To lend a helping hand, Bell traveled to Milwaukee and wrote an op-ed for the Milwaukee Journal. Published under the headline “Control Not Color: The Real Issue in the Milwaukee Manifesto,” it took issue with the better-off liberal activists who condemned the plan. “Can we whose children are not required to attend the inner-city schools honestly condemn the Manifesto writers and their supporters?” Bell wrote. “After all, when middle-class parents — black and white — lose faith in the administration of a public school, we move to another school district or place our children in private schools. Inner-city black parents who can’t afford our options seek as a group a legislative remedy that may after a long struggle enable them to do what we achieve independently by virtue of our higher economic status.”
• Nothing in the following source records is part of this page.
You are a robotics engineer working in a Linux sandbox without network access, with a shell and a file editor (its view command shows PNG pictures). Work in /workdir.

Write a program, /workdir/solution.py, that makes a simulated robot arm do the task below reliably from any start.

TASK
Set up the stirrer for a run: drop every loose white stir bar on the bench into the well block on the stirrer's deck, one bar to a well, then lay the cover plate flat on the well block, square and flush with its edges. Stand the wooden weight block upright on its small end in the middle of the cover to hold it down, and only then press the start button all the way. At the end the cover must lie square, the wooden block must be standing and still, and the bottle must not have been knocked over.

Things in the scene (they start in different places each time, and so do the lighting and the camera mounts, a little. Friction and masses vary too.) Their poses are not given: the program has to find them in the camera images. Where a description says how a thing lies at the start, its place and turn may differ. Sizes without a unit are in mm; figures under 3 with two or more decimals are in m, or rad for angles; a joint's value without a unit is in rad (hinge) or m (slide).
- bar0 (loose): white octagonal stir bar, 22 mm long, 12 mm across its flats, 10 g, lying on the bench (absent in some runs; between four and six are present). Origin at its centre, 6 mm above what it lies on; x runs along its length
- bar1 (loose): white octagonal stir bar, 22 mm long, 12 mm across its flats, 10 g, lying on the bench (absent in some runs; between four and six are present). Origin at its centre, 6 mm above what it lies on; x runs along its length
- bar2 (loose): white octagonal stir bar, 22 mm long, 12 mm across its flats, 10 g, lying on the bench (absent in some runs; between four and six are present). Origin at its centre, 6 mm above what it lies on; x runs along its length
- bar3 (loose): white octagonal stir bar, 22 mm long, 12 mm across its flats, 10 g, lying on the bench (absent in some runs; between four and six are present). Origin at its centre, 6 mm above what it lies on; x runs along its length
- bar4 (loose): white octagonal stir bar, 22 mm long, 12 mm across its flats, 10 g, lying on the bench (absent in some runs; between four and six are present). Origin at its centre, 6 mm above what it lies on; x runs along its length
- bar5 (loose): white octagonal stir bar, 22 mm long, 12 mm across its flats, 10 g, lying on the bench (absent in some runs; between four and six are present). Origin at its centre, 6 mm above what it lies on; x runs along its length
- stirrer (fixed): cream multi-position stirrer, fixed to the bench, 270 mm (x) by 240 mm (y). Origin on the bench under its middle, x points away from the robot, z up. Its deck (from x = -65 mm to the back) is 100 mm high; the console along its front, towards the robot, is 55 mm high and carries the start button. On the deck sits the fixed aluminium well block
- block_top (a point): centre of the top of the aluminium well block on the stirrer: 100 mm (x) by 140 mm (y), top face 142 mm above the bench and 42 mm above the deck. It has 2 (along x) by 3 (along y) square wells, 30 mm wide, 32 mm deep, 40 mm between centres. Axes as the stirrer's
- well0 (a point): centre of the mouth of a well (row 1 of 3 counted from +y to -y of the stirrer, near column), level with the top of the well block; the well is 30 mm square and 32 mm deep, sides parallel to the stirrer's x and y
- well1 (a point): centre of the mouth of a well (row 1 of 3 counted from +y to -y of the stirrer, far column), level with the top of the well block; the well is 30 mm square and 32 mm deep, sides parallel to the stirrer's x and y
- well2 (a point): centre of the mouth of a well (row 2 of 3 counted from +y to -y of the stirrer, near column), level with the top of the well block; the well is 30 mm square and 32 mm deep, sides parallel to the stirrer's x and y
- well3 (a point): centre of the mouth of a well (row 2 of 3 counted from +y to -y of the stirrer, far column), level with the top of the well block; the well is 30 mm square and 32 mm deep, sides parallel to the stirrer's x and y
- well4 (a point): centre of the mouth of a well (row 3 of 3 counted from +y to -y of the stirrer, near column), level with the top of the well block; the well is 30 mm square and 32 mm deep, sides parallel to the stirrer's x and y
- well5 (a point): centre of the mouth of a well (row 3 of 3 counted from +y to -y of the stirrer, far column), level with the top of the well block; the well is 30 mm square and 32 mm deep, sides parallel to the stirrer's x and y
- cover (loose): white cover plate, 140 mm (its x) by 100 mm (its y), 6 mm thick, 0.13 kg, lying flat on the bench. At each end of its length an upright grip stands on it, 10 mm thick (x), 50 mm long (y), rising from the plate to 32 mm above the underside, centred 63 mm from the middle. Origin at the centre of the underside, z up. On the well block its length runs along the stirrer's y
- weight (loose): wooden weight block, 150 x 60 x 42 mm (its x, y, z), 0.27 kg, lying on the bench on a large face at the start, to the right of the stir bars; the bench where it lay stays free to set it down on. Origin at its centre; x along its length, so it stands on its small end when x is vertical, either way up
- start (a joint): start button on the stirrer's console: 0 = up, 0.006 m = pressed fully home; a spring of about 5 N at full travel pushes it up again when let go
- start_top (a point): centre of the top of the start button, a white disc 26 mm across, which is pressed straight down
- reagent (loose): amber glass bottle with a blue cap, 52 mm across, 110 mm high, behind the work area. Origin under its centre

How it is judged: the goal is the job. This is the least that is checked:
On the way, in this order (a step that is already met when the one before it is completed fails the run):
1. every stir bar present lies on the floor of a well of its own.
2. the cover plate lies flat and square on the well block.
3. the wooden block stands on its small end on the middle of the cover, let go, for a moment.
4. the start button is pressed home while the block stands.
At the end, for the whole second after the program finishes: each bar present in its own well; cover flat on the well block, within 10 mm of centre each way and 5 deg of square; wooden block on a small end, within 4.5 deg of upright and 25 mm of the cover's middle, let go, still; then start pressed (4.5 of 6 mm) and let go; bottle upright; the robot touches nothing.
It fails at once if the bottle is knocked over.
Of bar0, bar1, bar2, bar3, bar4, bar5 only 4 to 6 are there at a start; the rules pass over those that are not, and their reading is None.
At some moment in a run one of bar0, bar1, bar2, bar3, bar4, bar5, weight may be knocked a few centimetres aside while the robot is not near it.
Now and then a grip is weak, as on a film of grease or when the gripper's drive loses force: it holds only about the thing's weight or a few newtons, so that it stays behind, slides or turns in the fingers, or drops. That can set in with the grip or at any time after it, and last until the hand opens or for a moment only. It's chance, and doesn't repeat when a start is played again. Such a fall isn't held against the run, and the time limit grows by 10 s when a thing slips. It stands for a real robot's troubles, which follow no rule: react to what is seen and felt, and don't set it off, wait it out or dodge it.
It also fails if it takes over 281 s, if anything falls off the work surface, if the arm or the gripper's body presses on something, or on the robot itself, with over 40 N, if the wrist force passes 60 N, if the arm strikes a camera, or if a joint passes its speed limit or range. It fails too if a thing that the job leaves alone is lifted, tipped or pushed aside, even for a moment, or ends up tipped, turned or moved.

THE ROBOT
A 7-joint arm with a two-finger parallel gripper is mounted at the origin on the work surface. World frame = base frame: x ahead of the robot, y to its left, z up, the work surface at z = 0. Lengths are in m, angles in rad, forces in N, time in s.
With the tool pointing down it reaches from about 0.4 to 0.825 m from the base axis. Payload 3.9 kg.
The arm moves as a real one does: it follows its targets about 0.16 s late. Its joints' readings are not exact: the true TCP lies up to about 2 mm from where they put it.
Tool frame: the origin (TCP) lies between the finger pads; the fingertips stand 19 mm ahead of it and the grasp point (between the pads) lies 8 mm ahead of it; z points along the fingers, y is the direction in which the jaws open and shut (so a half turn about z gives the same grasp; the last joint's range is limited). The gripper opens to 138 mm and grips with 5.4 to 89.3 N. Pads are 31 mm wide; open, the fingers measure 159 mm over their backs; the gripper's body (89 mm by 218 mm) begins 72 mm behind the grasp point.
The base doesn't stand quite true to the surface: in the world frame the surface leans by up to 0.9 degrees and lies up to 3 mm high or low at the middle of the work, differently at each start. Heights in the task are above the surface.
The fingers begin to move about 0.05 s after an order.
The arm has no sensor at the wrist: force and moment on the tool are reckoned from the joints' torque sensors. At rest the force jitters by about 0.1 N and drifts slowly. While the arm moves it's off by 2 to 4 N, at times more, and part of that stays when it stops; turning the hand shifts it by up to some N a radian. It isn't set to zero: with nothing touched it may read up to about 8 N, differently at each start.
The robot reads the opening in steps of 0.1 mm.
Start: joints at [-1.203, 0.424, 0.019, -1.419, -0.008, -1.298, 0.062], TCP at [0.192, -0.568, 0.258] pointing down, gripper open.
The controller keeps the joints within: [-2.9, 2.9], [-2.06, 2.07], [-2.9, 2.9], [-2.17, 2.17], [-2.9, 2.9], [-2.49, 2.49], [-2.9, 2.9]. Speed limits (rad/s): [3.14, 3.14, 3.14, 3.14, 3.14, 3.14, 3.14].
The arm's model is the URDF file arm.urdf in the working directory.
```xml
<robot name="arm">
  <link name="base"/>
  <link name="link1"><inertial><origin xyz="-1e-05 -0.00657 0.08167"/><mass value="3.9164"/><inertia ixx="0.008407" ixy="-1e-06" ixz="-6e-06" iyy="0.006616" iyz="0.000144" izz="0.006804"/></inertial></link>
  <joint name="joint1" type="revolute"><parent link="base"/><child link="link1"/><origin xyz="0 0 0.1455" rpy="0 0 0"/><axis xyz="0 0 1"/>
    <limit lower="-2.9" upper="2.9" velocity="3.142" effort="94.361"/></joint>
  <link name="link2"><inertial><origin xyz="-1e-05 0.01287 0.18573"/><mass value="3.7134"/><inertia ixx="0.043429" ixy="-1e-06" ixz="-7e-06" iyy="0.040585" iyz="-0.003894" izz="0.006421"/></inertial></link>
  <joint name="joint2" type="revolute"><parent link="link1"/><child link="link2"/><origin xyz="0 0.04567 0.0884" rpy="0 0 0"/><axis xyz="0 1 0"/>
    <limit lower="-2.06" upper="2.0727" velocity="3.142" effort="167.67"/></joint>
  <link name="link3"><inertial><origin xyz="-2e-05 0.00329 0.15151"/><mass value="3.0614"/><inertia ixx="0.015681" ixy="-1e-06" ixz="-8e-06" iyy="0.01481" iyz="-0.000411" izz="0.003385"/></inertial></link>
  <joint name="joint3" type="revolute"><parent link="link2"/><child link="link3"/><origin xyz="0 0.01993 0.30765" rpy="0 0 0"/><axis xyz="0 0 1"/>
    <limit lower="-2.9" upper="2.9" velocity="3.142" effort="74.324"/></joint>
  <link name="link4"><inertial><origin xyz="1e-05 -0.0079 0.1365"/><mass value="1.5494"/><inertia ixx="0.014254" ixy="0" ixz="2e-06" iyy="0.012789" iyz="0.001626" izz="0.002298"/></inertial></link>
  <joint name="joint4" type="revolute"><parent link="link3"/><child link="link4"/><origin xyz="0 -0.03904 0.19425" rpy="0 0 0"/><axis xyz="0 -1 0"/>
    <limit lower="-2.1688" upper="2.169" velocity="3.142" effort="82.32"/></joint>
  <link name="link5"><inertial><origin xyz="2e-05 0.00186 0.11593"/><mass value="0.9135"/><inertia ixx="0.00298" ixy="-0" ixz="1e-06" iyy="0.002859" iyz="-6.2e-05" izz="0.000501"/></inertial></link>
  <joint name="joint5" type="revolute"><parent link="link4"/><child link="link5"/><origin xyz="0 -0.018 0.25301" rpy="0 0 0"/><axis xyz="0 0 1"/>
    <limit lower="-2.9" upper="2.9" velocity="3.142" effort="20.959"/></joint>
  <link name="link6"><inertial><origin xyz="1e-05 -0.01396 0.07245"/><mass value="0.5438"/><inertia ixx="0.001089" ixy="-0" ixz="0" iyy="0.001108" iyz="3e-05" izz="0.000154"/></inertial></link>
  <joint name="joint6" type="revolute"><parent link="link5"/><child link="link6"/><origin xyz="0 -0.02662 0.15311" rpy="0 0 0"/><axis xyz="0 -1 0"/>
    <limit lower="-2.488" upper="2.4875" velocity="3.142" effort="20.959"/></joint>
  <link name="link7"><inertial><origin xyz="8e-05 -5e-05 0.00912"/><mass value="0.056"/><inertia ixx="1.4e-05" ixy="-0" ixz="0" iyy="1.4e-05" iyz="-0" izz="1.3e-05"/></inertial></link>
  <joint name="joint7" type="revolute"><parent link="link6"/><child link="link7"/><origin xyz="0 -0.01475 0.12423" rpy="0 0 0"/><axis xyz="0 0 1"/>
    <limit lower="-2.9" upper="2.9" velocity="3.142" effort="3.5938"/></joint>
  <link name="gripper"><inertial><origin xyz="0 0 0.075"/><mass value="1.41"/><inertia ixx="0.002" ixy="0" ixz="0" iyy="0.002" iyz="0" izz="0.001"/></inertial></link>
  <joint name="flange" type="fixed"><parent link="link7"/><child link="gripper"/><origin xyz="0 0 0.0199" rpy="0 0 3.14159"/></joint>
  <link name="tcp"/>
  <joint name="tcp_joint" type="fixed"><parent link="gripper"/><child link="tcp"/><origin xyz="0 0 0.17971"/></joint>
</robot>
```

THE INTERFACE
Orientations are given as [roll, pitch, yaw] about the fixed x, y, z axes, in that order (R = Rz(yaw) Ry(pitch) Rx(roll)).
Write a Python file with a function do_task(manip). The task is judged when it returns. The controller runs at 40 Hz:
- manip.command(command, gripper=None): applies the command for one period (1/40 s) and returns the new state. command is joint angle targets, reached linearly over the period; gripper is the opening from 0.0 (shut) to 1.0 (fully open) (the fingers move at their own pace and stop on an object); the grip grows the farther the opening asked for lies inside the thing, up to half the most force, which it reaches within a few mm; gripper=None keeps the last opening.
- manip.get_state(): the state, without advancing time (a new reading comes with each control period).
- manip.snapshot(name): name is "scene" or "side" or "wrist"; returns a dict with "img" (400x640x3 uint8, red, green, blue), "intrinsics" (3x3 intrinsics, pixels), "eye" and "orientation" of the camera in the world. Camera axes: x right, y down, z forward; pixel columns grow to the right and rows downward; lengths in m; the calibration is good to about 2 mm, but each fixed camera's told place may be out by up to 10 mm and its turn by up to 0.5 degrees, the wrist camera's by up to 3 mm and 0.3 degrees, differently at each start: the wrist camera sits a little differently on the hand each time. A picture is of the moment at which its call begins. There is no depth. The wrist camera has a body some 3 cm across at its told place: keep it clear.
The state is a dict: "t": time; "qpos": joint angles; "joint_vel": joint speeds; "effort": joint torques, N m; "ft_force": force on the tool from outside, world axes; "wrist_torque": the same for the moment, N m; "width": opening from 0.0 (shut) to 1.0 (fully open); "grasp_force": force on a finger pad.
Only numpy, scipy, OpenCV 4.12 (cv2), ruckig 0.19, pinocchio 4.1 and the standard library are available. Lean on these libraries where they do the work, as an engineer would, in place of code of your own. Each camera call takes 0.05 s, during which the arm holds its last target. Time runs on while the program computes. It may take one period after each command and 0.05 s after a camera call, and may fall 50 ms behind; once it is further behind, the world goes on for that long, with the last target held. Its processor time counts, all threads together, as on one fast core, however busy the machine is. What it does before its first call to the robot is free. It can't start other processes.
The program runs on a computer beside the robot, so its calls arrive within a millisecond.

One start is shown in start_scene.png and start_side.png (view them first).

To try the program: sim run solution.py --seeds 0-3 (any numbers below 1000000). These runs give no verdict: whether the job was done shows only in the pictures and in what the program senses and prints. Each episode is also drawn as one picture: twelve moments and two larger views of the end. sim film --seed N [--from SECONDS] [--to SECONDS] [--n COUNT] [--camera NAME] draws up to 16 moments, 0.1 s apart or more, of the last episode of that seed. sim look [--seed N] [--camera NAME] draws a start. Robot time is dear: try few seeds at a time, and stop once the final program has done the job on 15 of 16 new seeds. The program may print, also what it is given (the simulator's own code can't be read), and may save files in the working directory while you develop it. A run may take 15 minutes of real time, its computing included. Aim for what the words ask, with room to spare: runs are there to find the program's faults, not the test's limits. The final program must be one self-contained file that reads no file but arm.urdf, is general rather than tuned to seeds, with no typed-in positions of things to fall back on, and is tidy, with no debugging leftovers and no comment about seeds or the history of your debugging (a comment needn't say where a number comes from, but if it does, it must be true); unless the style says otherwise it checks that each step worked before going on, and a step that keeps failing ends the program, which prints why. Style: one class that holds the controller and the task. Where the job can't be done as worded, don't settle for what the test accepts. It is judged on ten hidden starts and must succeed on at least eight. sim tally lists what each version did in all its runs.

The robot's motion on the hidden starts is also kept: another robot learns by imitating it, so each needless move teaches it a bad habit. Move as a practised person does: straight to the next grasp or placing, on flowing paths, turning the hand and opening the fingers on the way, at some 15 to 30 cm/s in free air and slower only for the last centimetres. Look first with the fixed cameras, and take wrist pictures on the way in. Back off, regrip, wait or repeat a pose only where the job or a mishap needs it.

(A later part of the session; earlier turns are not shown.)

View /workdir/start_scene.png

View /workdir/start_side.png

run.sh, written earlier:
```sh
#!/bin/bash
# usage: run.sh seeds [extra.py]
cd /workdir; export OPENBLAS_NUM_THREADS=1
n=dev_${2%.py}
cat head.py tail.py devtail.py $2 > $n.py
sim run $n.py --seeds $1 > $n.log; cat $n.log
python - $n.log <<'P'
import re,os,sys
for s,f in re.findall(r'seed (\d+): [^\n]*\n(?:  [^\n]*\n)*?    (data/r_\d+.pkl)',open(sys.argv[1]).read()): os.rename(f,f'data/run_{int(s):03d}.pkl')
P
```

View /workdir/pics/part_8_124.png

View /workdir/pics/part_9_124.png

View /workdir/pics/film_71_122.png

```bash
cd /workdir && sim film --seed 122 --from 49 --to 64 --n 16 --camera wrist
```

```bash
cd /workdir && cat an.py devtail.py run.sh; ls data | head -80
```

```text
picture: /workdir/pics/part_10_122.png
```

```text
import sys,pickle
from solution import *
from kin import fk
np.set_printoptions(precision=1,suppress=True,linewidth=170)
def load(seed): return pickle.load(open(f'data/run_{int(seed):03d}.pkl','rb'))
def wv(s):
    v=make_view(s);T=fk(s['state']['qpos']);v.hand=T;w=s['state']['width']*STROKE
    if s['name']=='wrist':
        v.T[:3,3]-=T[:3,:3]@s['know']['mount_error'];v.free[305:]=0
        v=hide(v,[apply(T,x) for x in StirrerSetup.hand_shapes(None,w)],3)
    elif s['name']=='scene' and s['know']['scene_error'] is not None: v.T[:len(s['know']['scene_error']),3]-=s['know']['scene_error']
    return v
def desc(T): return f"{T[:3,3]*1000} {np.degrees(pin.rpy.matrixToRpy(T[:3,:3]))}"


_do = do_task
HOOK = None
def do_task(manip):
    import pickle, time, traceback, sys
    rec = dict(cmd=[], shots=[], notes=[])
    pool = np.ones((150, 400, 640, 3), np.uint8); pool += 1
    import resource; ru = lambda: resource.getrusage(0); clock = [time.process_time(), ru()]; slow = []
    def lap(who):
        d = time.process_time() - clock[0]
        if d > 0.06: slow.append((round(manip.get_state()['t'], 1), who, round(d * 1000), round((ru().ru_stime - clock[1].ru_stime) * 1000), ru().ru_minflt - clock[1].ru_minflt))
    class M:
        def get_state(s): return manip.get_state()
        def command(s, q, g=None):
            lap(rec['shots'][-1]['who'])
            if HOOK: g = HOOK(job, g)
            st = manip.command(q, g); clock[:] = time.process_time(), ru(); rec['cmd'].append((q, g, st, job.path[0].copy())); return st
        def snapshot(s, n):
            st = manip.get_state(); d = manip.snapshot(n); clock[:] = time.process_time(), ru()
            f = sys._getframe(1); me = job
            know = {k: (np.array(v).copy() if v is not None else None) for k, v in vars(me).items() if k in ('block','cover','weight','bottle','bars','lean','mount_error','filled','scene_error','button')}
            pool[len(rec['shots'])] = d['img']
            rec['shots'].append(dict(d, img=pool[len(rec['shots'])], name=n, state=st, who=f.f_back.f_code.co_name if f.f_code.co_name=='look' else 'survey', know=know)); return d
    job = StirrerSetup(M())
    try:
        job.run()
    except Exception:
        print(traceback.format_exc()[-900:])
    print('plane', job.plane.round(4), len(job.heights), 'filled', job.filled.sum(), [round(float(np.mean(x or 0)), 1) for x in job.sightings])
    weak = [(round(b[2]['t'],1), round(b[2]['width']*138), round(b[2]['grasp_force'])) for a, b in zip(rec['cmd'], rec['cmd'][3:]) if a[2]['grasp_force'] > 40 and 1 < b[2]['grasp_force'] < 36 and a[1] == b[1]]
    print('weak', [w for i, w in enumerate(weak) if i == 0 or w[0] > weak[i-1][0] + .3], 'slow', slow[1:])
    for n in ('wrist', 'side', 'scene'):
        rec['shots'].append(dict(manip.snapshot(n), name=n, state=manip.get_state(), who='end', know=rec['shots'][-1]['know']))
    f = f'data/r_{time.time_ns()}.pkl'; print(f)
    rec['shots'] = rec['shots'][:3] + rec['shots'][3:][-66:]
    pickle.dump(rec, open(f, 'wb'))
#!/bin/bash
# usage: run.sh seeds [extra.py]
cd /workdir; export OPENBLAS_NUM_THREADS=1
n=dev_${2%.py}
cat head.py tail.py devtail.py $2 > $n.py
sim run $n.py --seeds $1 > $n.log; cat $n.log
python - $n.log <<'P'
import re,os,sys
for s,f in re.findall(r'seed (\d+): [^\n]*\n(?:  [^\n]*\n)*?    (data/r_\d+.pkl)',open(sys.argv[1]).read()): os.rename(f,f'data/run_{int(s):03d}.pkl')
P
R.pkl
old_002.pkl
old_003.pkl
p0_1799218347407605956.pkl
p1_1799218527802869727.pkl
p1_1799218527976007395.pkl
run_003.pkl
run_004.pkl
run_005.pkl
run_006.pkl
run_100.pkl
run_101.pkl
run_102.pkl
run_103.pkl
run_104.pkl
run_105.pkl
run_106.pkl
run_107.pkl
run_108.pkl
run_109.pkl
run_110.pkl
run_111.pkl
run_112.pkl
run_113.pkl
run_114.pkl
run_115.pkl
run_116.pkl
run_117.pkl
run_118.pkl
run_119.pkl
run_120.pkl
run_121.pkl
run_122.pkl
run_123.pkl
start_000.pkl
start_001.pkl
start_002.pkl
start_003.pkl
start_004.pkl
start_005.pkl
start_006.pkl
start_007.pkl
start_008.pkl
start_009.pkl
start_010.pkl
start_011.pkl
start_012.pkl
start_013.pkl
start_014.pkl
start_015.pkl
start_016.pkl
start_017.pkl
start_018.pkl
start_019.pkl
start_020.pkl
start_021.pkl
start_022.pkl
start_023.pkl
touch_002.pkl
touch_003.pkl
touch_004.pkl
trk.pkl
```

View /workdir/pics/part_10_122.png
Soon after, in 1990, the same Black activists in Milwaukee joined forces with their white Republican governor, Tommy Thompson, and his conservative legislative colleagues to pass the nation’s first school voucher law. The original Wisconsin vouchers were targeted at low-income students stuck in chronically failing public schools. Five years later, Wisconsin became the first state to expand its voucher program to include religious schools.

Bell revisited the topic of school choice in Silent Covenants (2004). By then, vouchers had been adopted in Cleveland and Washington, D.C., among other places. He acknowledged that vouchers were “probably the most controversial of educational alternatives to emerge in the last decade,” but that they were also growing in popularity. He understood that many opponents were liberal Democrats with long histories of civil rights activism. These critics alleged that minority parents were being duped, that the real beneficiaries of such programs were private religious schools gaining enrollment.

Bell recognized these criticisms but was also sympathetic to arguments by free-market advocates who believed that the competition fostered by choice would incentivize floundering public schools in Black communities to improve. He did not deny that the Catholic Church had become a major player in the choice movement to address its own declining school enrollments. But Bell was more impressed with how many Black and Hispanic parents chose Catholic schools over public schools because of their more disciplined learning environments and better academic outcomes. He cited one particular Catholic school in Milwaukee, where 80% of the students were not Catholic and the voucher covered most of the tuition.

Silent Covenants also delves into the topic of charter schools. Bell lauded them as innovative institutions that give options to all students, not just the wealthy who can afford private school tuition. He rejected claims by liberals that the institutions would become bastions for middle-class families who were better prepared to work the system, citing evidence that two-thirds of charter students nationwide were nonwhite and more than half were from low-income families. Critics had also raised concerns that charter schools would discriminate, become racially isolated and drain resources from regular public schools. Bell, unmoved by these claims, was more concerned that charters were receiving 15% less funding than other public schools.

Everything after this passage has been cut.